Dude, you’re in Austin this weekend? Any time to get together? Dying to see you, and since I’m not going to RWA National this year (it’s in Anaheim) I don’t get to hang with my LA friends :(

Let me know what you think after you see the movie. Would love your take.

Holly Bambs

I 100 percent agree with you! I felt really disheartened by the lack of character development and was especially dissapointed by the lack of development in the relationship between Katnis and Peeta, which is so utterly heart-wrenching in the book. I love Peeta and I think he deserved to have his involvement with the careers explained and his enduring, unconditional love for Katnis made evident. In addition, I also felt that there needed to be a few more passionate kisses and also a scene depicting Peeta’s reaction to the fact that Katnis was acting.

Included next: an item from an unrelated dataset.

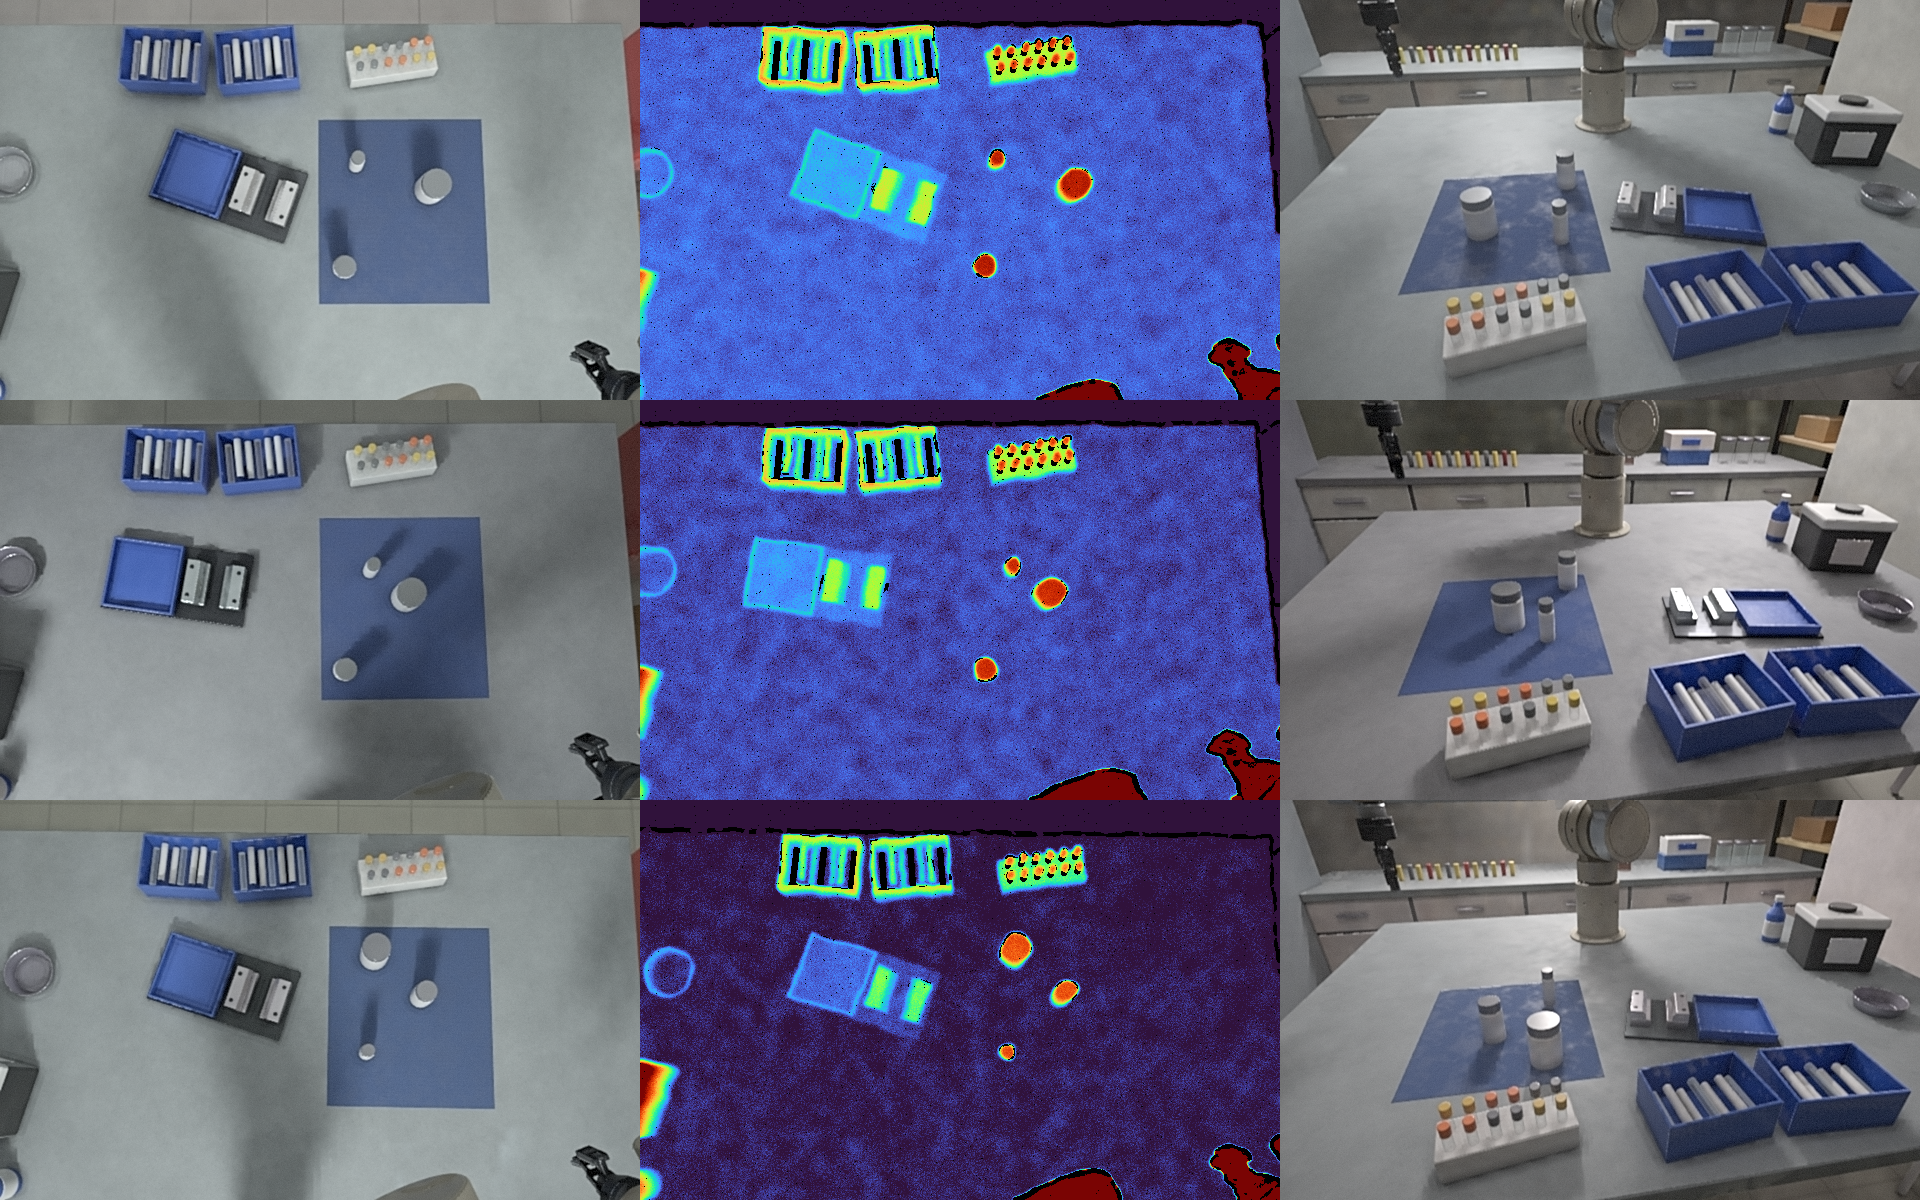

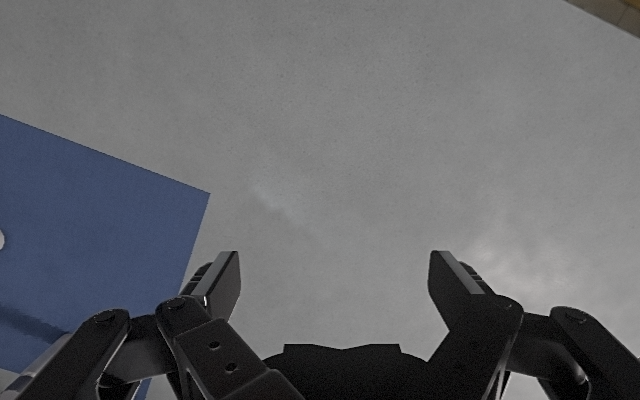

However, I personally, do not feel that Gale needed anymore development; i know the strength of their friendship was not really shown to be prominent, but in the book he wasn’t really that involved (i feel). I am aware that she did think of him and there was longing and concern but overall, the book did very little to coax me onto team Gale or even really inspire me to care about Gale. Although, I probably feel that way because I haven’t finished Catching Fire yet (well I’m like ten pages away) or started Mocking Jay, so I could be missing some scenes which would inspire me to join team Gale. I’m team Peeta, so there is bias there also i guess. Thank you for your review. I’m glad someone shares my views!


LOL on the bias. I feel pretty much the same way. I thought the back and forth with K and P was much more interesting than the backstory and the potential with G


Interestingly enough, you put into very eloquent words many of my opinions about the movie, I still managed to enjoy it immensely – enough to see it in the theater twice. I definitely agree that the relationships between Katniss & Rue, Katniss and Peeta and K&P with Haymitch all needed to be better developed (VERY important if there are going to be movies made of the remaining books). I really appreciated the “live action” feel to the movie (I saw that hideous Avengers trailer too) and too really thought the addition of the Gamemakers scenes was a great way to manage the details that we lacked from not being in K’s head. I do think a bit more time to establish K & Gale’s relationship was lacking and that a few minutes added there would have helped. After seeing the movie the first time I commented to my family that I could easily have sat through another 15-20 minutes for the sake of more firmly building those relationships as well as character developement. It will be interesting to see the “deleted scenes” on the DVD version – or maybe we’ll get lucky and they’ll have an extended version like they did with so many of the LOTR movies.


Yes, it’s so odd to me that they didn’t use the extra time that was so available to them to really push that emotional oomph. With an adaptation of a Big Book, there’s really not the pressure to keep it under 2 hours. So I don’t understand why they did!